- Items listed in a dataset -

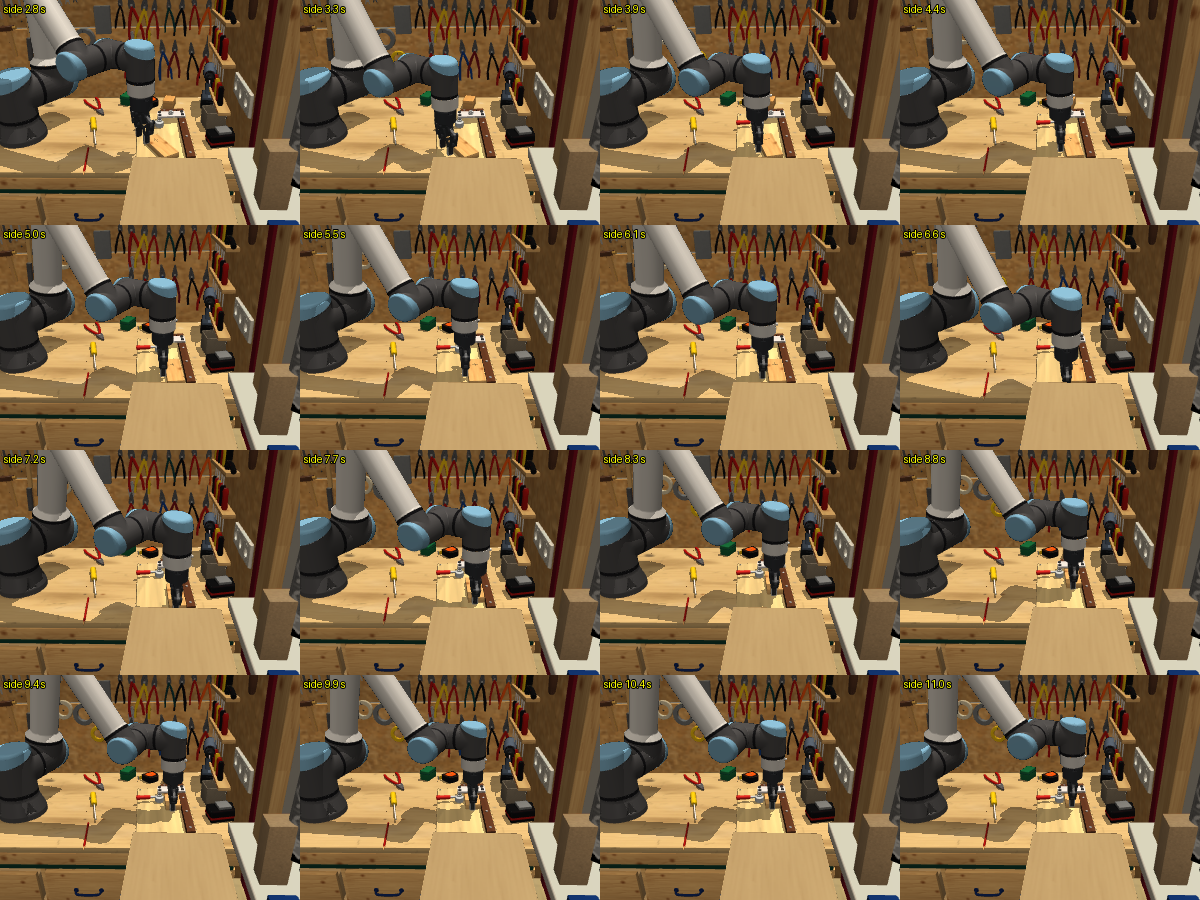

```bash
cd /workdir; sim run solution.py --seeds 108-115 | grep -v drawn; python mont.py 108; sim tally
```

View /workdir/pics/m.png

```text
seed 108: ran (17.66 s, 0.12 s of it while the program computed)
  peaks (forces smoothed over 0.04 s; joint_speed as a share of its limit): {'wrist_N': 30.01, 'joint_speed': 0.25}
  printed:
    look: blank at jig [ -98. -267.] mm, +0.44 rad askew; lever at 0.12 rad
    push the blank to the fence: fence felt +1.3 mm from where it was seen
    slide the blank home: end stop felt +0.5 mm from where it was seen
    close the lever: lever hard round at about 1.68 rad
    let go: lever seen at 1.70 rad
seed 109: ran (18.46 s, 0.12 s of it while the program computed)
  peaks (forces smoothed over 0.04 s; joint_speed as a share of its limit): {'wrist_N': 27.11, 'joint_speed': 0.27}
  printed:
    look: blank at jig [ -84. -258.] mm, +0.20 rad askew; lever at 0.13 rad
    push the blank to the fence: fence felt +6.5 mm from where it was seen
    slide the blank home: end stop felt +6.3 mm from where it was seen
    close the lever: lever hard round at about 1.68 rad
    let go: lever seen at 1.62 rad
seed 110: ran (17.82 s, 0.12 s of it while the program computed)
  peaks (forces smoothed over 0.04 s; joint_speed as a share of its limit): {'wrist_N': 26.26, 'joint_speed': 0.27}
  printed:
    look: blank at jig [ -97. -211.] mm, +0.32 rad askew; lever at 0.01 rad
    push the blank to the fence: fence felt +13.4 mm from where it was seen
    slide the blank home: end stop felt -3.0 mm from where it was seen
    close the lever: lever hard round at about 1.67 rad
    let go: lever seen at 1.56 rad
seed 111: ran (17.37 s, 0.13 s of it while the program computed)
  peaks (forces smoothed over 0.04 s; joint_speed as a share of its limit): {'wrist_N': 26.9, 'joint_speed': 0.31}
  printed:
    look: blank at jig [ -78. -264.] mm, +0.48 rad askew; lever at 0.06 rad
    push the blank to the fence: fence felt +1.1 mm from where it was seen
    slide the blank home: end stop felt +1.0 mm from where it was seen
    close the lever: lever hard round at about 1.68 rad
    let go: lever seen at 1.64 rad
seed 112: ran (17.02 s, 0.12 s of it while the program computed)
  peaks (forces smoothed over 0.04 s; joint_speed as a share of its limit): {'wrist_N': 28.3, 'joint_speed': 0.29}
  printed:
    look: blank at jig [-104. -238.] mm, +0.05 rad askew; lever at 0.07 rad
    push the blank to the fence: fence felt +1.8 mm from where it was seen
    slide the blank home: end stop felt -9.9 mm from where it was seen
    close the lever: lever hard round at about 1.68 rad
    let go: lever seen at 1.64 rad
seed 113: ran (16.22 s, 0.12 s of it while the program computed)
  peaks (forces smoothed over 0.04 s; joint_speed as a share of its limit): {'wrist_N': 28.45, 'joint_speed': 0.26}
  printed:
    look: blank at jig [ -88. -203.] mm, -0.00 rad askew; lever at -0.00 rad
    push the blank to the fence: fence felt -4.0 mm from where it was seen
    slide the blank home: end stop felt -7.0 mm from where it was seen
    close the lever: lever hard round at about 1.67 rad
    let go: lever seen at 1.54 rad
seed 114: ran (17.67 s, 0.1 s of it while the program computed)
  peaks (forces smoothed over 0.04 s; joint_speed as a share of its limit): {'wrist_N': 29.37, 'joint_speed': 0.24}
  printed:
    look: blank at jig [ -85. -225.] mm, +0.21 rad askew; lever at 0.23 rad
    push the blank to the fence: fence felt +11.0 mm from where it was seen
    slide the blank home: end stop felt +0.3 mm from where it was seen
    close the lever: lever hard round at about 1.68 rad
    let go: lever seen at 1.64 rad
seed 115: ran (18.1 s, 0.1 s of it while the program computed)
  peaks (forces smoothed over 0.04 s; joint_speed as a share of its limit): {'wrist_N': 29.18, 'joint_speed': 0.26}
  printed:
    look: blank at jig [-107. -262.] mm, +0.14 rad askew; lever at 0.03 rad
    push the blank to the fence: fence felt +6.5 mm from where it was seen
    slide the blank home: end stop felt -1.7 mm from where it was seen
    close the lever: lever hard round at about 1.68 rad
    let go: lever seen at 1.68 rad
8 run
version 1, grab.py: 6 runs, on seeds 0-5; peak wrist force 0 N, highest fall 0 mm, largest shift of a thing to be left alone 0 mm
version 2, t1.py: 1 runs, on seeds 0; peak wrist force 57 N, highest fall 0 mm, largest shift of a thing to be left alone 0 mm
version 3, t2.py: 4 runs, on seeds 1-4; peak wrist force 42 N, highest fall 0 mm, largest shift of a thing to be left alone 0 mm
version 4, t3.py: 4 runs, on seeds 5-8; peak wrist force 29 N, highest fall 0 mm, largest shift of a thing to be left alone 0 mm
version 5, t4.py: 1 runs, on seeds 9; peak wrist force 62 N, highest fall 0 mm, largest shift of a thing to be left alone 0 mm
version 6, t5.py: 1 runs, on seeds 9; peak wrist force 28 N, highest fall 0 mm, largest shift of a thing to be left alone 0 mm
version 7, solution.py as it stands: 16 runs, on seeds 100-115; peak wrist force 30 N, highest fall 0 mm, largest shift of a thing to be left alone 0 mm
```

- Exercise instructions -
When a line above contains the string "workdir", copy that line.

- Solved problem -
cd /workdir; sim run solution.py --seeds 108-115 | grep -v drawn; python mont.py 108; sim tally
View /workdir/pics/m.png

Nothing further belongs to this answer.